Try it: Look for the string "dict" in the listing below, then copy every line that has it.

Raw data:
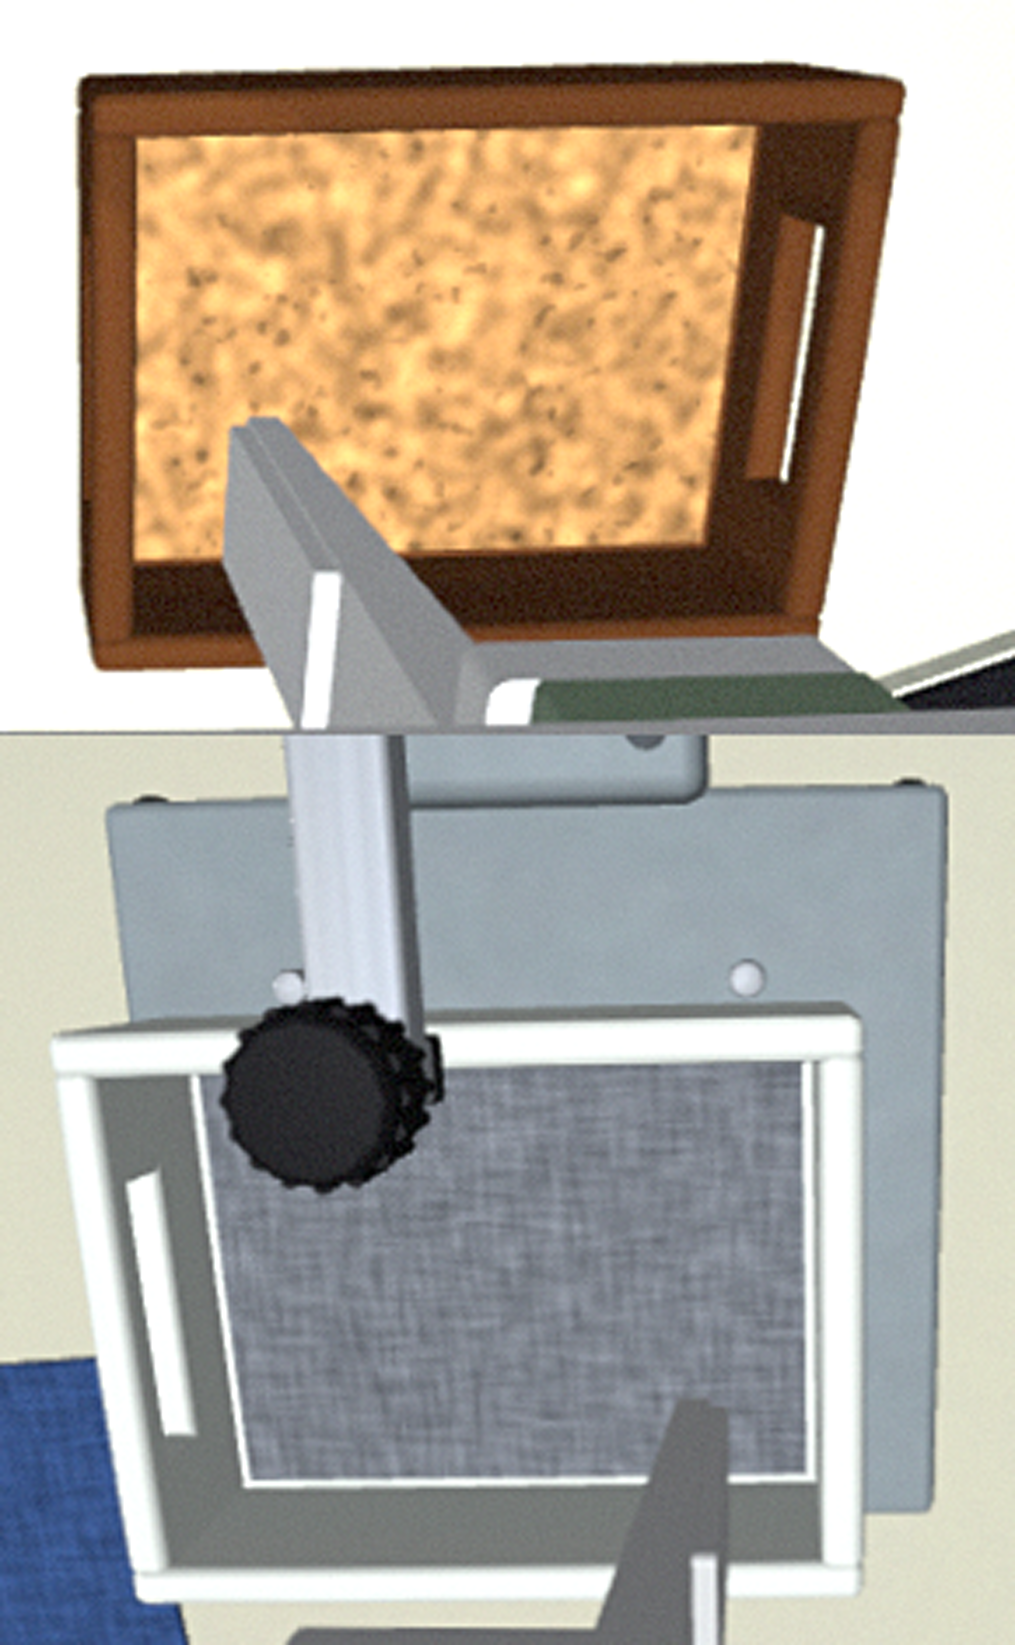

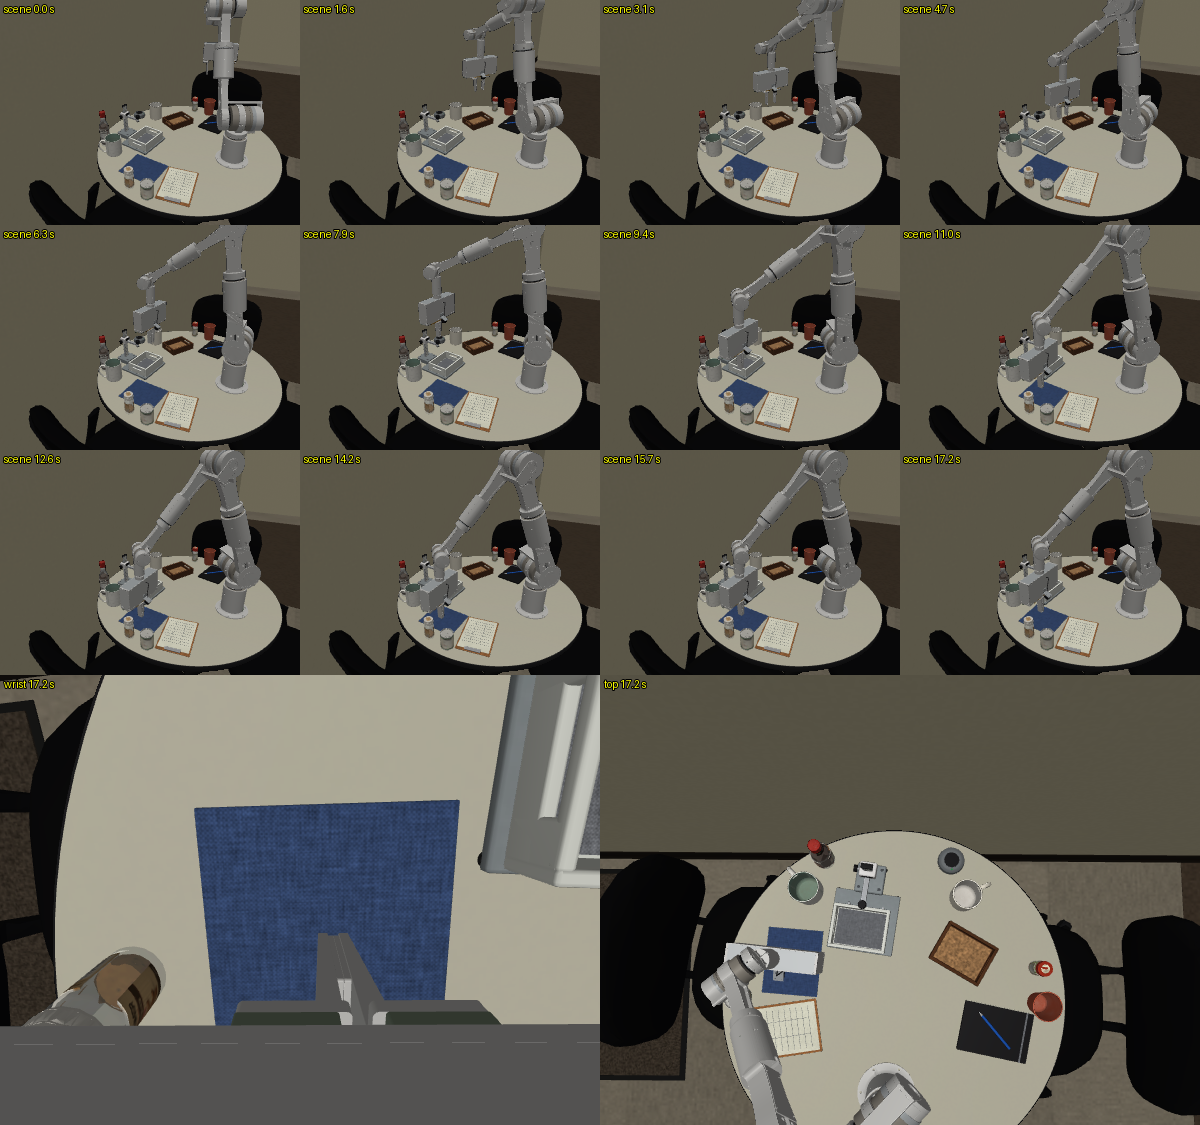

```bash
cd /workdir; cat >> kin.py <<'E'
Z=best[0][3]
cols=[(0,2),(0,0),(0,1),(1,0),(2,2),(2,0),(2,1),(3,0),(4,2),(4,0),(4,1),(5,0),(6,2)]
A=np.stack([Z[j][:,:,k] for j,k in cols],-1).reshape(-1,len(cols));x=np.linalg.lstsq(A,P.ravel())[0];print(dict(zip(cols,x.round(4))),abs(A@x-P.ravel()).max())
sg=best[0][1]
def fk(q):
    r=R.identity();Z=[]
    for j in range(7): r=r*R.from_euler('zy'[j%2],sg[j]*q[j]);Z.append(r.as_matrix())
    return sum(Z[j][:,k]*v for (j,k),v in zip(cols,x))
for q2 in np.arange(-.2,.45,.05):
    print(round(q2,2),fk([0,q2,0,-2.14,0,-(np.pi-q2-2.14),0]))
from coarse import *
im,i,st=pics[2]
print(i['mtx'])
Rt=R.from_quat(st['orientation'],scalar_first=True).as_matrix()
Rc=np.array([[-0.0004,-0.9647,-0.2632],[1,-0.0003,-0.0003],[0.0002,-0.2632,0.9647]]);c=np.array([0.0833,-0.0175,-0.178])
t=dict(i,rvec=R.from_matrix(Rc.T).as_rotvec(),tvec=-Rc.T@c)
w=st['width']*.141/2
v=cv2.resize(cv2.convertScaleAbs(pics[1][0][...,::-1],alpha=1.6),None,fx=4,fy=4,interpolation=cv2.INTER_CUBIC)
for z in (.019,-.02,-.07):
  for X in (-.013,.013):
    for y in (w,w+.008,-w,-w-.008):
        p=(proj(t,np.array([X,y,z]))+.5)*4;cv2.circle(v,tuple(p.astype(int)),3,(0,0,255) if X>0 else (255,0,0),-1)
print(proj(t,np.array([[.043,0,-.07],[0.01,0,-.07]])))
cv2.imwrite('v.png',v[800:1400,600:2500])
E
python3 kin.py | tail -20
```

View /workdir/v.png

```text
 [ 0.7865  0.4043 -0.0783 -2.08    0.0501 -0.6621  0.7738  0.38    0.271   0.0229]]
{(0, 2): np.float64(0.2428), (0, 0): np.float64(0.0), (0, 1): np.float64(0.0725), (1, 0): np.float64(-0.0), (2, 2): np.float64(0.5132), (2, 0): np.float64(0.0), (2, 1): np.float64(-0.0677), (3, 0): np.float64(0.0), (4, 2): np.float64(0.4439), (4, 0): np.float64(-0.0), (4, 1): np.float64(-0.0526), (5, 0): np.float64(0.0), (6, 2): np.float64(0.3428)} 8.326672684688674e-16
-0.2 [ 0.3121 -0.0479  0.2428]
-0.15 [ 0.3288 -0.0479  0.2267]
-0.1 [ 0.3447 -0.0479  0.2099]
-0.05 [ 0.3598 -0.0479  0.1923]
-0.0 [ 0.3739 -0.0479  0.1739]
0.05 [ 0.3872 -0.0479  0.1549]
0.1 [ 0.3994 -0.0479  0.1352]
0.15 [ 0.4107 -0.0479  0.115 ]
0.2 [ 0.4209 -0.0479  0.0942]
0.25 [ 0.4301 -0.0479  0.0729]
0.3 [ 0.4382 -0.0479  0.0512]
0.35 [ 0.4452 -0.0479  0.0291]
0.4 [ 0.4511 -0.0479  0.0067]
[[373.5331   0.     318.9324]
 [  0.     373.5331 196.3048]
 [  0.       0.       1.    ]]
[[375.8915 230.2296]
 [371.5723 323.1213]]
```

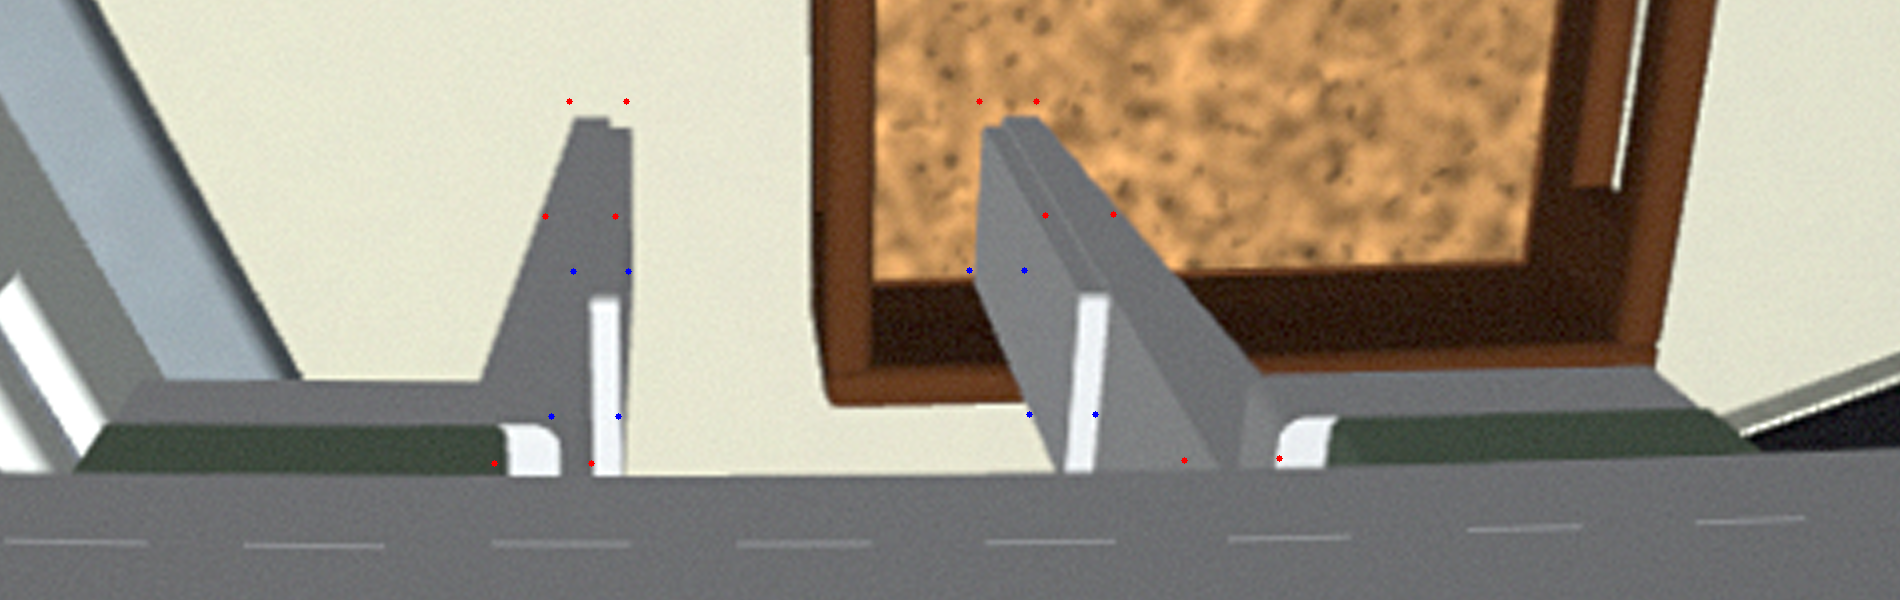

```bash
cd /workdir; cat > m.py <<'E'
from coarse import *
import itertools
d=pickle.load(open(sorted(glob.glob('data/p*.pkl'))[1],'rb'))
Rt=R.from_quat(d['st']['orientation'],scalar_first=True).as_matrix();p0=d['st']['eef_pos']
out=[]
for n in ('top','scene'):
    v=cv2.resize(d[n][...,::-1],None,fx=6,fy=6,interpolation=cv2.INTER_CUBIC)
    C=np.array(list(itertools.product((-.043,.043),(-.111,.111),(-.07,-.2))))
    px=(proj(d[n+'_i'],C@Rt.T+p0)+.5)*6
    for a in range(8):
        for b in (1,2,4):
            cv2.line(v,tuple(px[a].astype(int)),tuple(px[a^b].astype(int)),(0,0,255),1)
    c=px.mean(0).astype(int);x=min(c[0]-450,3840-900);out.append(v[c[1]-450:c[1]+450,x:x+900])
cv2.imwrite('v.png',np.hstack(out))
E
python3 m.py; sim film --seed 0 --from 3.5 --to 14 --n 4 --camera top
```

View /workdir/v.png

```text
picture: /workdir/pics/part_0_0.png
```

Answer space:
A=np.stack([Z[j][:,:,k] for j,k in cols],-1).reshape(-1,len(cols));x=np.linalg.lstsq(A,P.ravel())[0];print(dict(zip(cols,x.round(4))),abs(A@x-P.ravel()).max())
t=dict(i,rvec=R.from_matrix(Rc.T).as_rotvec(),tvec=-Rc.T@c)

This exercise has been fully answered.